Here's Why You Should Let Your Kids Go Barefoot More Often!


A new study conducted by German and South African scientists suggests that children who often walk barefoot or don't wear shoes all the time develop and grow up with better motor skills over those children who wear shoes.

This doesn't mean that your kid has to walk barefoot all the time, neither does it mean that your child will improve on her/his walking speed. They have better motor skills, as in, they jump better, their feet and stance are better.

As part of their research, the scientists and pediatrics studied children who walked barefoot often and children who wore shoes most of the time.

How was the study conducted?
What were the results?
What were the factors that affected the results?
What was their conclusion?
Are there any other benefits of being barefoot?
So should I let my kids go barefoot?

To study the children's motor skills, three tests were conducted by the scientists - a balance test, a 20-metre sprint and a standing long jump. This was conducted on some 810 children of all three age groups - 6 to 10, 11 to 14 and 15 to 18 years - half of them from Western Cape South Africa and the other half from urban areas of northern Germany.

The kids from rural South Africa grew up barefoot whereas those from Germany grew up wearing shoes most of the time.

The results showed that children who were habitually barefoot and grew up without shoes performed better in the balance and long jumping tests. This held true for all 3 age groups, but under the age group of 6 to 10, the gap between performances was considerably wide.
Another finding was that kids used to being barefoot performed better barefoot than with shoes on.
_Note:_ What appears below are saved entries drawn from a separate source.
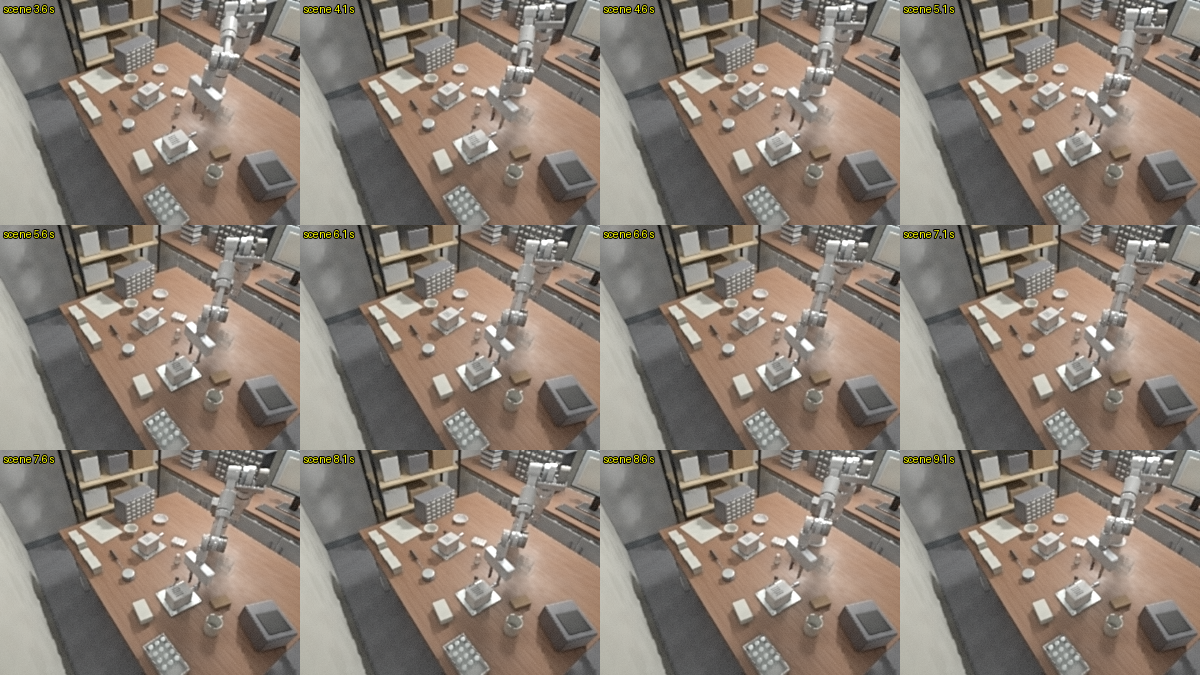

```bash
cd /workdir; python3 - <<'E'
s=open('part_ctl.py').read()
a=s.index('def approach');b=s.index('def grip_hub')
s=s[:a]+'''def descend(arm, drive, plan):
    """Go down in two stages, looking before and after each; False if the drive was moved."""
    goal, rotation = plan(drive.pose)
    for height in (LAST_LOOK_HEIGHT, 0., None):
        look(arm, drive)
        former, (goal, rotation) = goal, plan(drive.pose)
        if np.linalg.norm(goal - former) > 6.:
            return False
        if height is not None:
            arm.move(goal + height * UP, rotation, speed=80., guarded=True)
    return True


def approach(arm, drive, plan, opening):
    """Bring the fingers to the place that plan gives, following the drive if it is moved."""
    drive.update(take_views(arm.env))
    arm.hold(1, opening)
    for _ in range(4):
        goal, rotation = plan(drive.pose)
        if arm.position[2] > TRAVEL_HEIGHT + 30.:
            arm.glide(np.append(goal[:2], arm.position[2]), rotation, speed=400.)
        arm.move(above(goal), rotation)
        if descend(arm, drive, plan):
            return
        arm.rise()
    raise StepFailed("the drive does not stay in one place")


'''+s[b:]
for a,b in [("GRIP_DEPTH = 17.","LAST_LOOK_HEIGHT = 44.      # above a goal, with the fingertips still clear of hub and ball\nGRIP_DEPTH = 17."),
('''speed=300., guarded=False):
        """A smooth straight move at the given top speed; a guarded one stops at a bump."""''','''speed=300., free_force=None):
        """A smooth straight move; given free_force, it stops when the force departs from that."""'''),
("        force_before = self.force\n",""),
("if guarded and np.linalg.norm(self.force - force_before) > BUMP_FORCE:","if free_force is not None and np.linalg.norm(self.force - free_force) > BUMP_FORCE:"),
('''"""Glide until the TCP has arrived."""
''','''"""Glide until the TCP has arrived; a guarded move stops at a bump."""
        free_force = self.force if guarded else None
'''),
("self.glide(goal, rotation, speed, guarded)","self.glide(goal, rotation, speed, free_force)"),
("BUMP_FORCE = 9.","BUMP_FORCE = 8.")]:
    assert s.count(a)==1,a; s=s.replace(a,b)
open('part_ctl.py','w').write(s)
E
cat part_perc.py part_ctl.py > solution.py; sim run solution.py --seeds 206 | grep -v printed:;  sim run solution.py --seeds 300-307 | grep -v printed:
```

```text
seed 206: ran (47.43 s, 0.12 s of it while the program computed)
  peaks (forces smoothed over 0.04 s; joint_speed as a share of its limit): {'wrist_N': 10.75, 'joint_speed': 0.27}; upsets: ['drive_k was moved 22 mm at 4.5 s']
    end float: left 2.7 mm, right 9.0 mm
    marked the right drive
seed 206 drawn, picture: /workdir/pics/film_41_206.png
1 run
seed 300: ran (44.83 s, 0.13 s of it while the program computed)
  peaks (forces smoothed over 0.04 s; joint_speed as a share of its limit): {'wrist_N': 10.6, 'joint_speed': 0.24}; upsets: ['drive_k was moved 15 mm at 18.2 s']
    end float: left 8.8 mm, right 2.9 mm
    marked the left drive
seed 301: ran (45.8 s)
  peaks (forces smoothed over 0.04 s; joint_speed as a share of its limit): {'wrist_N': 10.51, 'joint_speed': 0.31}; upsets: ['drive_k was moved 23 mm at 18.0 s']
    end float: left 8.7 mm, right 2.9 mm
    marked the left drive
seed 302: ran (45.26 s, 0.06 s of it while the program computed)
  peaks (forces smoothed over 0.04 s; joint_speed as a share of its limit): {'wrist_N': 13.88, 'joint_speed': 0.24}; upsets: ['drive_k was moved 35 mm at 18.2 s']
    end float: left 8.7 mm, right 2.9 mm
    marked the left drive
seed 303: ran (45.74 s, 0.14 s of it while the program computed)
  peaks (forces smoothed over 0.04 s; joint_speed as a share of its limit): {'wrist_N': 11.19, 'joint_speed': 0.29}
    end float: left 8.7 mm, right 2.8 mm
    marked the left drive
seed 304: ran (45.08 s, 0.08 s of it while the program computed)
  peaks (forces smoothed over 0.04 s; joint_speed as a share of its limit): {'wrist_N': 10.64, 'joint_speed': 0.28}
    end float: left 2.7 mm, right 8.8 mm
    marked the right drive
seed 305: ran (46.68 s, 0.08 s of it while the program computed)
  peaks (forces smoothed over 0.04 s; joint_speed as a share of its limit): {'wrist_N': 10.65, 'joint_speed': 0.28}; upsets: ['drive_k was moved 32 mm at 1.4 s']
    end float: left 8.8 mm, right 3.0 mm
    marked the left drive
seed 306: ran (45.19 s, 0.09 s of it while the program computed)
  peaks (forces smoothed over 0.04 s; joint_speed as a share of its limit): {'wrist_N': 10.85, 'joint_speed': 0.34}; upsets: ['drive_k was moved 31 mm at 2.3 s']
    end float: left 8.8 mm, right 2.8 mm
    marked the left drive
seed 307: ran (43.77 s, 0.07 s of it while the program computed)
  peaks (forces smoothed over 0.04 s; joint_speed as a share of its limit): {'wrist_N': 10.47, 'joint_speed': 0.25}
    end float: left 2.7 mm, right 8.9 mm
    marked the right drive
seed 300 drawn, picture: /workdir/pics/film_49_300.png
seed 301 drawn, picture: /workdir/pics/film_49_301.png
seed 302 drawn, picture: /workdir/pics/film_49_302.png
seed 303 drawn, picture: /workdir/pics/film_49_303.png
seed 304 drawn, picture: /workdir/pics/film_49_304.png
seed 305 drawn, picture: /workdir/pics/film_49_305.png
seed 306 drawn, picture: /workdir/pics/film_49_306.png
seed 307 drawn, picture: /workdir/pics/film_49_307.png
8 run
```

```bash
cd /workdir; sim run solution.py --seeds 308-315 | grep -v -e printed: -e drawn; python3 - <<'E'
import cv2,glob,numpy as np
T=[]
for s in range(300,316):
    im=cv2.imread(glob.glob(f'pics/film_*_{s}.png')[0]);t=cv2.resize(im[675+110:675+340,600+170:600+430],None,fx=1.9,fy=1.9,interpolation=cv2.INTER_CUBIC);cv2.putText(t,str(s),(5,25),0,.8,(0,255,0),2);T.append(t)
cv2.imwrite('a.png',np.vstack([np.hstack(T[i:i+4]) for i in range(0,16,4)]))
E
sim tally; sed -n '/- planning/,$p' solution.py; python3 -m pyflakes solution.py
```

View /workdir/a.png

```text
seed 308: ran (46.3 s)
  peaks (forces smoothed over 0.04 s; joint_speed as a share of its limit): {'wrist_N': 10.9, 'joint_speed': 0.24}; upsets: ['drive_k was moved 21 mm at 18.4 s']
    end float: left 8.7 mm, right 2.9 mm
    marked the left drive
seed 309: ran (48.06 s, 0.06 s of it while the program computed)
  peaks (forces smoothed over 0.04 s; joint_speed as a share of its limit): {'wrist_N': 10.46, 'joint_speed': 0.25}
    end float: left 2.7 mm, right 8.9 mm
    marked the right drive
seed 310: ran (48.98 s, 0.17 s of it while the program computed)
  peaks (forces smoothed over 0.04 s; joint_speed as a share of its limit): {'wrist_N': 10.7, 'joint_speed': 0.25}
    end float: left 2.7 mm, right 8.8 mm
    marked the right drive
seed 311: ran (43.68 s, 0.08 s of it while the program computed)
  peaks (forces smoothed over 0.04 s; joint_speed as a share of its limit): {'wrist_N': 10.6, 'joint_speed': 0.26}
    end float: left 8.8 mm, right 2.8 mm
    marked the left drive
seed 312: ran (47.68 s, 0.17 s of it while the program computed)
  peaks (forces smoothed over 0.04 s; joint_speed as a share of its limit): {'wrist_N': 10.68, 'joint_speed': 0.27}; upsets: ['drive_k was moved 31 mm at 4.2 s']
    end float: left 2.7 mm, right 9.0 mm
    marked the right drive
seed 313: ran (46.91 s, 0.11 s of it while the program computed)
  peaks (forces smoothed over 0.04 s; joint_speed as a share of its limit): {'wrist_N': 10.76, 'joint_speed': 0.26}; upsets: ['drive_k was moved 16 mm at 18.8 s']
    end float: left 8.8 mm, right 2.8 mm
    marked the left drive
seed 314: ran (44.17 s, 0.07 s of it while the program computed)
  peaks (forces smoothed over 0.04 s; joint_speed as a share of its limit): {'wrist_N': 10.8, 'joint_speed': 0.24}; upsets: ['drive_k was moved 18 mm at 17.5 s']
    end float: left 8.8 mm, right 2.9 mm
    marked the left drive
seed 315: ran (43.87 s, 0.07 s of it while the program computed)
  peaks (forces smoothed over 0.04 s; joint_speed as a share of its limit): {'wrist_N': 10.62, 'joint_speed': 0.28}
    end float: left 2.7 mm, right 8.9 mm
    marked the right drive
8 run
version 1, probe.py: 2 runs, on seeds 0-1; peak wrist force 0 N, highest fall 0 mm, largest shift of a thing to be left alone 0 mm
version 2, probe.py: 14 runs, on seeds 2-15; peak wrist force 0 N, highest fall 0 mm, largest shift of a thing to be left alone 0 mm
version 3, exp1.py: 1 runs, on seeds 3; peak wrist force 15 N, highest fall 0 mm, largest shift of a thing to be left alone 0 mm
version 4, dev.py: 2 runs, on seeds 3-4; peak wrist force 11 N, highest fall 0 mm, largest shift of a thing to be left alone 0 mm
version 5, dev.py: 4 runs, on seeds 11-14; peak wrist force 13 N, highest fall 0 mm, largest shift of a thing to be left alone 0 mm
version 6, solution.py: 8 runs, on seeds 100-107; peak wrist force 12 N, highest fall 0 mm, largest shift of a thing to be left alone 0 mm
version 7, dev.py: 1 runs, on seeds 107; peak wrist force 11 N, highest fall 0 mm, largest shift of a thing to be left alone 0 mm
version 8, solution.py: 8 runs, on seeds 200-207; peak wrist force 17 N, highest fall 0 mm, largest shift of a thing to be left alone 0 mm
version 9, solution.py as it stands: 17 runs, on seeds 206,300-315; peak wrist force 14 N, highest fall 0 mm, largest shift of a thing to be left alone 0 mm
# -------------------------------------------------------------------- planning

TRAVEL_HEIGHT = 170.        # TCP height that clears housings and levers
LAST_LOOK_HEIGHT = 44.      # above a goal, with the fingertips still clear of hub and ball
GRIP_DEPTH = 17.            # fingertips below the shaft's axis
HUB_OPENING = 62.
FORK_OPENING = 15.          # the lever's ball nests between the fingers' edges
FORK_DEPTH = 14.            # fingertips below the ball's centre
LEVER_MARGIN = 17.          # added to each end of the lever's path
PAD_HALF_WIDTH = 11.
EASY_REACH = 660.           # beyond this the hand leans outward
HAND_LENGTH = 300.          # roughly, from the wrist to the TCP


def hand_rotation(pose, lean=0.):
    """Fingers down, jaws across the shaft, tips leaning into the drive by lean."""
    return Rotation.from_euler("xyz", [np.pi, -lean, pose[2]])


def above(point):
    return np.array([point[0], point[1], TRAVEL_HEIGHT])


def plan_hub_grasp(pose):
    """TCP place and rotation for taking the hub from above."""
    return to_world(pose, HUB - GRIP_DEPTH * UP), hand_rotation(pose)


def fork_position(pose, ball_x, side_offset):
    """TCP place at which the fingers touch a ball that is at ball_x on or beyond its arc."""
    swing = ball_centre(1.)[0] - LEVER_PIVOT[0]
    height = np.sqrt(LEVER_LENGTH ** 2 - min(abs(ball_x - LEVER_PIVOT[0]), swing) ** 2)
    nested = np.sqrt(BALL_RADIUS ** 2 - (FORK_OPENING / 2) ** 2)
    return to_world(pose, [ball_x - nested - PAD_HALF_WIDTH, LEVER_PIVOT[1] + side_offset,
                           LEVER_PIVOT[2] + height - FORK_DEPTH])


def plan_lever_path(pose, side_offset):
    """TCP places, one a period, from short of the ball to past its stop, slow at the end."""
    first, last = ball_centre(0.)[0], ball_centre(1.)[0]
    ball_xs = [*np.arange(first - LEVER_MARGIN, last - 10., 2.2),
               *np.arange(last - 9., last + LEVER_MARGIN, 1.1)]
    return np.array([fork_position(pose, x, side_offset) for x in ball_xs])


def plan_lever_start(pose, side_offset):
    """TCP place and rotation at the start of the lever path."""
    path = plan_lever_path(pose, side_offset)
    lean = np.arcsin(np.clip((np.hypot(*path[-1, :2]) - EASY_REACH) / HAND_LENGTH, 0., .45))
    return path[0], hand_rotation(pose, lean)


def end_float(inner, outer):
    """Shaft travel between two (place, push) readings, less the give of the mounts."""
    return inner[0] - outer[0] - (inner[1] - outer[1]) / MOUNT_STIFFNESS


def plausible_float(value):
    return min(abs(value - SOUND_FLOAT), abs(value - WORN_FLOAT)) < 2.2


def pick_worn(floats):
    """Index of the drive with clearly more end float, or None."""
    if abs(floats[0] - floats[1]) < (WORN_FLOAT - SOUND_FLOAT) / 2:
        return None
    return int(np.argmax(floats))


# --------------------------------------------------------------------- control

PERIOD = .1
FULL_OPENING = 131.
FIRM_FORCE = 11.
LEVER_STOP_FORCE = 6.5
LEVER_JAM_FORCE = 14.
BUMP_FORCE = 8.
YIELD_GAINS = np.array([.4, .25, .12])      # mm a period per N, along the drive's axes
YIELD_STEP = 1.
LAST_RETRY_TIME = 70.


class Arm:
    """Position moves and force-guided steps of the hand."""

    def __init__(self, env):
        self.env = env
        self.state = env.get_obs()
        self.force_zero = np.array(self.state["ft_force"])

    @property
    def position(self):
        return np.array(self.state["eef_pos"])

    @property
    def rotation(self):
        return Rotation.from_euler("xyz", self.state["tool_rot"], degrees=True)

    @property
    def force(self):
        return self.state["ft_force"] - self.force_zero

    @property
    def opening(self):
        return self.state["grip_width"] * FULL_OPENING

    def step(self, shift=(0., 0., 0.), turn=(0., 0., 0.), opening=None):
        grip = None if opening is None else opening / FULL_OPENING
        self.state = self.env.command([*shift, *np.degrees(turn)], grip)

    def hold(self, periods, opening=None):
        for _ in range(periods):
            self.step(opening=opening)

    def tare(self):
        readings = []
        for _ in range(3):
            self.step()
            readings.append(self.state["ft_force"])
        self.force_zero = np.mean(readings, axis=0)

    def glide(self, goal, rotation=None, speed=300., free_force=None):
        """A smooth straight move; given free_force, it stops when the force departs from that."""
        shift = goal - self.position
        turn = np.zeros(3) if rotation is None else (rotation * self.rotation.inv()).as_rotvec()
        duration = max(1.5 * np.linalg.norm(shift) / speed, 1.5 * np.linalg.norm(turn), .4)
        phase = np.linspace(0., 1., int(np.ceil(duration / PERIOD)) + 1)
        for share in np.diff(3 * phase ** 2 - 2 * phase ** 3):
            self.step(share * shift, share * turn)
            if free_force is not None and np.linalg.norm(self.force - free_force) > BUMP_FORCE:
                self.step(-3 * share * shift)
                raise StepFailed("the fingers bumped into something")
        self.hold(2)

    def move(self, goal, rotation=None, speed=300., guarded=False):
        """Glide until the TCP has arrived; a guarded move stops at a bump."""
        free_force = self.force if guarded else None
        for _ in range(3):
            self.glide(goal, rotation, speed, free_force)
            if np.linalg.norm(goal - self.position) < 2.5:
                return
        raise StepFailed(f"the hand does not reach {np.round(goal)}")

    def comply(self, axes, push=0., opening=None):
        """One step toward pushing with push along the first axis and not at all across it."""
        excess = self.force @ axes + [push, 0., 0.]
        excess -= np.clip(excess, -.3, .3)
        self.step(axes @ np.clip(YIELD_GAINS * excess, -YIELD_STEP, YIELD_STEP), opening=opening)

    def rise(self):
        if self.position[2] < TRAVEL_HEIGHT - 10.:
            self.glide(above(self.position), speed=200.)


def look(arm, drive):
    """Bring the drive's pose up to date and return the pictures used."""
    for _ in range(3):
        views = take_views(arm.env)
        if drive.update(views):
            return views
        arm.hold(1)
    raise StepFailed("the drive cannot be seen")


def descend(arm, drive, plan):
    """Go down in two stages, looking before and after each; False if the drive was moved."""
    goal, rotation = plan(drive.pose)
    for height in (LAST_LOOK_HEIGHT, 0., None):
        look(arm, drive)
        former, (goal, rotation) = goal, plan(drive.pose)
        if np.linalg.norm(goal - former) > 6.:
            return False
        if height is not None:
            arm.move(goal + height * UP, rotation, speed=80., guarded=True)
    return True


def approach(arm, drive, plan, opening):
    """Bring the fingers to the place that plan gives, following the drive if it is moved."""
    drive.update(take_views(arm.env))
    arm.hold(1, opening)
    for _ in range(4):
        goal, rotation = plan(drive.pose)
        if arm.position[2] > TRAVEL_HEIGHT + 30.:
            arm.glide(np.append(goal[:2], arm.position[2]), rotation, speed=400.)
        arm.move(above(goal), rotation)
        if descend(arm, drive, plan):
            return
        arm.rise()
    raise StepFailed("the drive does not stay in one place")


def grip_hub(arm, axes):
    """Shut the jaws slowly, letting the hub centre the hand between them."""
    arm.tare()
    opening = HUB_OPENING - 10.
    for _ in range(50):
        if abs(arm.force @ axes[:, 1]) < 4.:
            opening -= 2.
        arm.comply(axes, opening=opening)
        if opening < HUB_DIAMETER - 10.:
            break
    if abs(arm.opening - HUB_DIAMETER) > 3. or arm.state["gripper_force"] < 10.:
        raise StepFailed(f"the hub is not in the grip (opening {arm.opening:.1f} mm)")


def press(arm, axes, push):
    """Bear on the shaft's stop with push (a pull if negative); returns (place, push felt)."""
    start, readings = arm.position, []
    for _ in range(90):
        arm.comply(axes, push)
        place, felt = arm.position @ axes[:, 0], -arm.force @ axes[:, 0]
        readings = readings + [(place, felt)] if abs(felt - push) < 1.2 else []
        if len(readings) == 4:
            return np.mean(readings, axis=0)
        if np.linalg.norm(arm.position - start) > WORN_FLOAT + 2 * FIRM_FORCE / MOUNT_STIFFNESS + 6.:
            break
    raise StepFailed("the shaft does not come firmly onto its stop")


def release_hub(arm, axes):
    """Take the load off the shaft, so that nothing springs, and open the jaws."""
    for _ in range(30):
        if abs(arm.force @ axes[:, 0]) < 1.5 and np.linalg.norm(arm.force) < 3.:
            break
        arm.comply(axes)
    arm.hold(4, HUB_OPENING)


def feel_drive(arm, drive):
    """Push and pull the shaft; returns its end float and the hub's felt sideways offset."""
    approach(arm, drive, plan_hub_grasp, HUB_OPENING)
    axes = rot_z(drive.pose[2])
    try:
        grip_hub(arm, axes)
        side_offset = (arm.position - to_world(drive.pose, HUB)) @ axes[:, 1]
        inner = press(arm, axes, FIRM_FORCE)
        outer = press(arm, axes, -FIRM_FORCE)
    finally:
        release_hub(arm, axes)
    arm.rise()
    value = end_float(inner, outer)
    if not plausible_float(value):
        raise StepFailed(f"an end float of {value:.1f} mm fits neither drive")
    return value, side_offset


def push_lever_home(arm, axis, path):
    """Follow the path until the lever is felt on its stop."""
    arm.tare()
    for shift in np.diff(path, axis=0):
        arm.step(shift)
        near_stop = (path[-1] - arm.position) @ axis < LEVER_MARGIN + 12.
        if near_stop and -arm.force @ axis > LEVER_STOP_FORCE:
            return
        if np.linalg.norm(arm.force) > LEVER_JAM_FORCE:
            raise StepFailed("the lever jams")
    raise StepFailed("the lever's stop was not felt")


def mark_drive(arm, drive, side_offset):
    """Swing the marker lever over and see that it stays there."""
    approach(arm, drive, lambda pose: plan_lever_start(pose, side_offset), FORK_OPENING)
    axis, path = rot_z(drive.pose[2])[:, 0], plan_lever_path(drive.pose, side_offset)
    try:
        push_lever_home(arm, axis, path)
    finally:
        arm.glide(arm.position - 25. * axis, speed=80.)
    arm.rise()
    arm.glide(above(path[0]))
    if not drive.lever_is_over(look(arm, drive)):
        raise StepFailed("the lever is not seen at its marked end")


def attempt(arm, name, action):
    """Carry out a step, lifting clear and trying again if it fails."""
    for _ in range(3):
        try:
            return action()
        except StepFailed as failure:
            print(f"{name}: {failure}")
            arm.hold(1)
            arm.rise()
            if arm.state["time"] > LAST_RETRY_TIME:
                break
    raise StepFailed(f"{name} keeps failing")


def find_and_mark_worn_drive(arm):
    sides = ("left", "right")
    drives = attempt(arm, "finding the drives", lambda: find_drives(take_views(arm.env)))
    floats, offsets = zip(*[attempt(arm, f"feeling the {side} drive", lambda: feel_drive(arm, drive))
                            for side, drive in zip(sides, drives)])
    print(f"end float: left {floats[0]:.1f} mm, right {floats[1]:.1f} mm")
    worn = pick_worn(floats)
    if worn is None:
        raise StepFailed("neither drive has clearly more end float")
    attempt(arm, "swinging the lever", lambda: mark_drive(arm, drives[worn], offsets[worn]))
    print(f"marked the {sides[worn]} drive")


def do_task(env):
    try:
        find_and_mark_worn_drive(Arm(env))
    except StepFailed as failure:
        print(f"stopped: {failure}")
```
Even though habitually barefoot children outperformed the others in the two tests, the results were entirely opposite in the sprint test - the kids used to wearing shoes performed better.

The tests being conducted in two different countries with different climates, the weather and environment could have been major factors which influenced the outcome of the tests.

In the case of South Africa, the sprinting test was conducted outdoors, on different surfaces whereas, in Germany, the test was conducted indoors in a sports hall having a sprung floor which absorbs shocks to prevent injuries and enhance performance.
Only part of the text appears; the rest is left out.